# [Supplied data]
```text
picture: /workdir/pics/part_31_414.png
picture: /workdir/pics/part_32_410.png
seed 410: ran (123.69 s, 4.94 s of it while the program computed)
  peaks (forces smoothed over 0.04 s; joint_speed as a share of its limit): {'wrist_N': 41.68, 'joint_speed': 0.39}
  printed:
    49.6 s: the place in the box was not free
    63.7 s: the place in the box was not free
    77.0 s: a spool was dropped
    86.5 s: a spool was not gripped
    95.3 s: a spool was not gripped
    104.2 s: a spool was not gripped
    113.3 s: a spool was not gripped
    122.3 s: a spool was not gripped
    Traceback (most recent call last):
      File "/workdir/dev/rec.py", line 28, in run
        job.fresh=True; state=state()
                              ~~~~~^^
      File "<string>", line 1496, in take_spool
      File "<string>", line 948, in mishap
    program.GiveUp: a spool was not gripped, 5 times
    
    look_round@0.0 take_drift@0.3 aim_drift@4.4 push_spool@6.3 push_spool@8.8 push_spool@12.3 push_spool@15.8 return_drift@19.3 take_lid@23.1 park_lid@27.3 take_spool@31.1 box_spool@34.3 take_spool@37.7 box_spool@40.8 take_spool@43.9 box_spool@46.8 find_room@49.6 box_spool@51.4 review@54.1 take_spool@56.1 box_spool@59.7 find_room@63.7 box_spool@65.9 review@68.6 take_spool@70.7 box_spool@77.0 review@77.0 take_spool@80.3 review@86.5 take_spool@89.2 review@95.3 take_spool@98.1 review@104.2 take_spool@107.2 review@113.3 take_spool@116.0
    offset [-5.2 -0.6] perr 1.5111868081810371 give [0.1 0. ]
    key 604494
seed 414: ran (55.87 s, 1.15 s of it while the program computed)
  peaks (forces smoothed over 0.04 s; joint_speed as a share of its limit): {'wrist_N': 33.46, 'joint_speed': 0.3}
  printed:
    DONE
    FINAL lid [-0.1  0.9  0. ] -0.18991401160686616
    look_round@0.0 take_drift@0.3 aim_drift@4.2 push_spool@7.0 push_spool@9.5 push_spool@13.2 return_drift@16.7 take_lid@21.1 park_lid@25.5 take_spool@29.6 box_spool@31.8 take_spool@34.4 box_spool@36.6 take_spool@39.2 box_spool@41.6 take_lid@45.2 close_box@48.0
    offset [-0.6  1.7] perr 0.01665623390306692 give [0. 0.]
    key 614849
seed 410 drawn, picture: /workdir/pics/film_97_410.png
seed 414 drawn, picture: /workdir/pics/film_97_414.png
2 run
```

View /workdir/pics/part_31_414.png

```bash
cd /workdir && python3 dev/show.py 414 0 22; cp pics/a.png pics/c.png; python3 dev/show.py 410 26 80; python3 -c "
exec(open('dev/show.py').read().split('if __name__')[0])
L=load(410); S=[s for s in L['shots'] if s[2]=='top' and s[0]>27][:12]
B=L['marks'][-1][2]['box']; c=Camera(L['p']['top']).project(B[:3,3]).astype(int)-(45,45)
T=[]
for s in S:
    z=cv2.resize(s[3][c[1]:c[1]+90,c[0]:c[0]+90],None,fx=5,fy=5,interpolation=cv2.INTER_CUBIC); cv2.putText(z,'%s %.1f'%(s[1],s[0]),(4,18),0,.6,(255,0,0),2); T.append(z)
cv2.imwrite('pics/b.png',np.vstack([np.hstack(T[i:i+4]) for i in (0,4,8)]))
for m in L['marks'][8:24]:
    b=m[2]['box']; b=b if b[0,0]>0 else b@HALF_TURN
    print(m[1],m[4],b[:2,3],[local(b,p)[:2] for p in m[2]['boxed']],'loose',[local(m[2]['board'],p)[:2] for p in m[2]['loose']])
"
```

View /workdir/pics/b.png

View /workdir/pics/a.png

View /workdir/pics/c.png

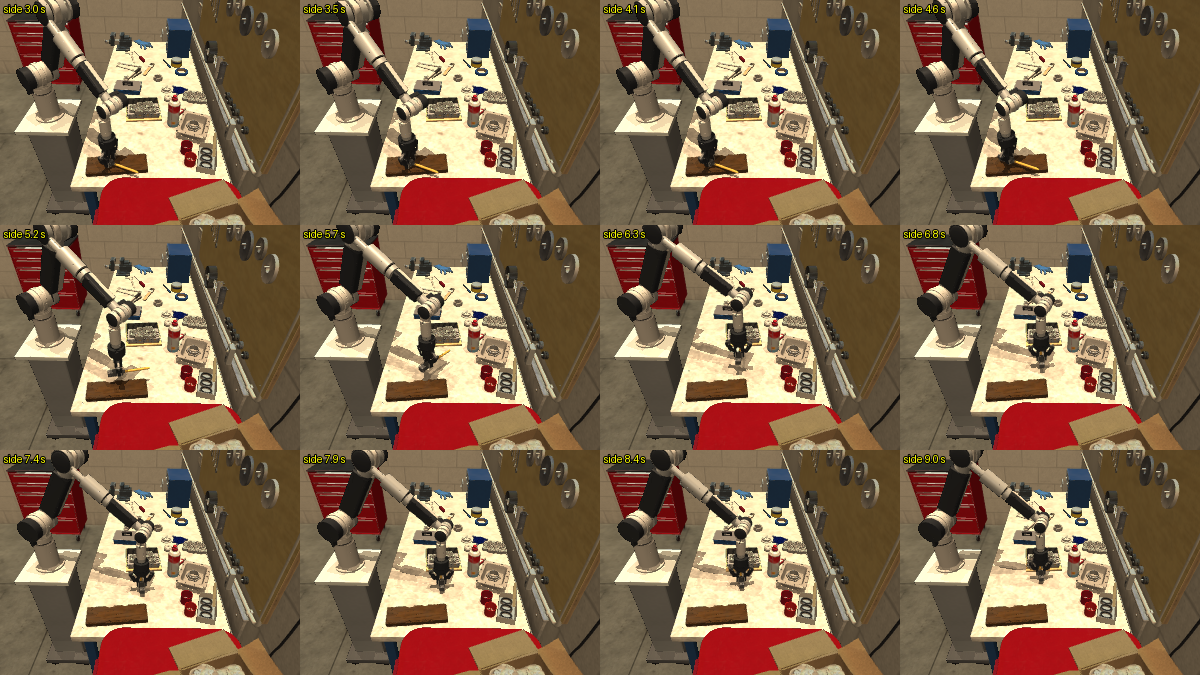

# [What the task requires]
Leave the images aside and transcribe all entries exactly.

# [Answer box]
```text
picture: /workdir/pics/part_31_414.png
picture: /workdir/pics/part_32_410.png
seed 410: ran (123.69 s, 4.94 s of it while the program computed)
  peaks (forces smoothed over 0.04 s; joint_speed as a share of its limit): {'wrist_N': 41.68, 'joint_speed': 0.39}
  printed:
    49.6 s: the place in the box was not free
    63.7 s: the place in the box was not free
    77.0 s: a spool was dropped
    86.5 s: a spool was not gripped
    95.3 s: a spool was not gripped
    104.2 s: a spool was not gripped
    113.3 s: a spool was not gripped
    122.3 s: a spool was not gripped
    Traceback (most recent call last):
      File "/workdir/dev/rec.py", line 28, in run
        job.fresh=True; state=state()
                              ~~~~~^^
      File "<string>", line 1496, in take_spool
      File "<string>", line 948, in mishap
    program.GiveUp: a spool was not gripped, 5 times
    
    look_round@0.0 take_drift@0.3 aim_drift@4.4 push_spool@6.3 push_spool@8.8 push_spool@12.3 push_spool@15.8 return_drift@19.3 take_lid@23.1 park_lid@27.3 take_spool@31.1 box_spool@34.3 take_spool@37.7 box_spool@40.8 take_spool@43.9 box_spool@46.8 find_room@49.6 box_spool@51.4 review@54.1 take_spool@56.1 box_spool@59.7 find_room@63.7 box_spool@65.9 review@68.6 take_spool@70.7 box_spool@77.0 review@77.0 take_spool@80.3 review@86.5 take_spool@89.2 review@95.3 take_spool@98.1 review@104.2 take_spool@107.2 review@113.3 take_spool@116.0
    offset [-5.2 -0.6] perr 1.5111868081810371 give [0.1 0. ]
    key 604494
seed 414: ran (55.87 s, 1.15 s of it while the program computed)
  peaks (forces smoothed over 0.04 s; joint_speed as a share of its limit): {'wrist_N': 33.46, 'joint_speed': 0.3}
  printed:
    DONE
    FINAL lid [-0.1  0.9  0. ] -0.18991401160686616
    look_round@0.0 take_drift@0.3 aim_drift@4.2 push_spool@7.0 push_spool@9.5 push_spool@13.2 return_drift@16.7 take_lid@21.1 park_lid@25.5 take_spool@29.6 box_spool@31.8 take_spool@34.4 box_spool@36.6 take_spool@39.2 box_spool@41.6 take_lid@45.2 close_box@48.0
    offset [-0.6  1.7] perr 0.01665623390306692 give [0. 0.]
    key 614849
seed 410 drawn, picture: /workdir/pics/film_97_410.png
seed 414 drawn, picture: /workdir/pics/film_97_414.png
2 run
```

View /workdir/pics/part_31_414.png

```bash
cd /workdir && python3 dev/show.py 414 0 22; cp pics/a.png pics/c.png; python3 dev/show.py 410 26 80; python3 -c "
exec(open('dev/show.py').read().split('if __name__')[0])
L=load(410); S=[s for s in L['shots'] if s[2]=='top' and s[0]>27][:12]
B=L['marks'][-1][2]['box']; c=Camera(L['p']['top']).project(B[:3,3]).astype(int)-(45,45)
T=[]
for s in S:
    z=cv2.resize(s[3][c[1]:c[1]+90,c[0]:c[0]+90],None,fx=5,fy=5,interpolation=cv2.INTER_CUBIC); cv2.putText(z,'%s %.1f'%(s[1],s[0]),(4,18),0,.6,(255,0,0),2); T.append(z)
cv2.imwrite('pics/b.png',np.vstack([np.hstack(T[i:i+4]) for i in (0,4,8)]))
for m in L['marks'][8:24]:
    b=m[2]['box']; b=b if b[0,0]>0 else b@HALF_TURN
    print(m[1],m[4],b[:2,3],[local(b,p)[:2] for p in m[2]['boxed']],'loose',[local(m[2]['board'],p)[:2] for p in m[2]['loose']])
"
```

View /workdir/pics/b.png

View /workdir/pics/a.png

View /workdir/pics/c.png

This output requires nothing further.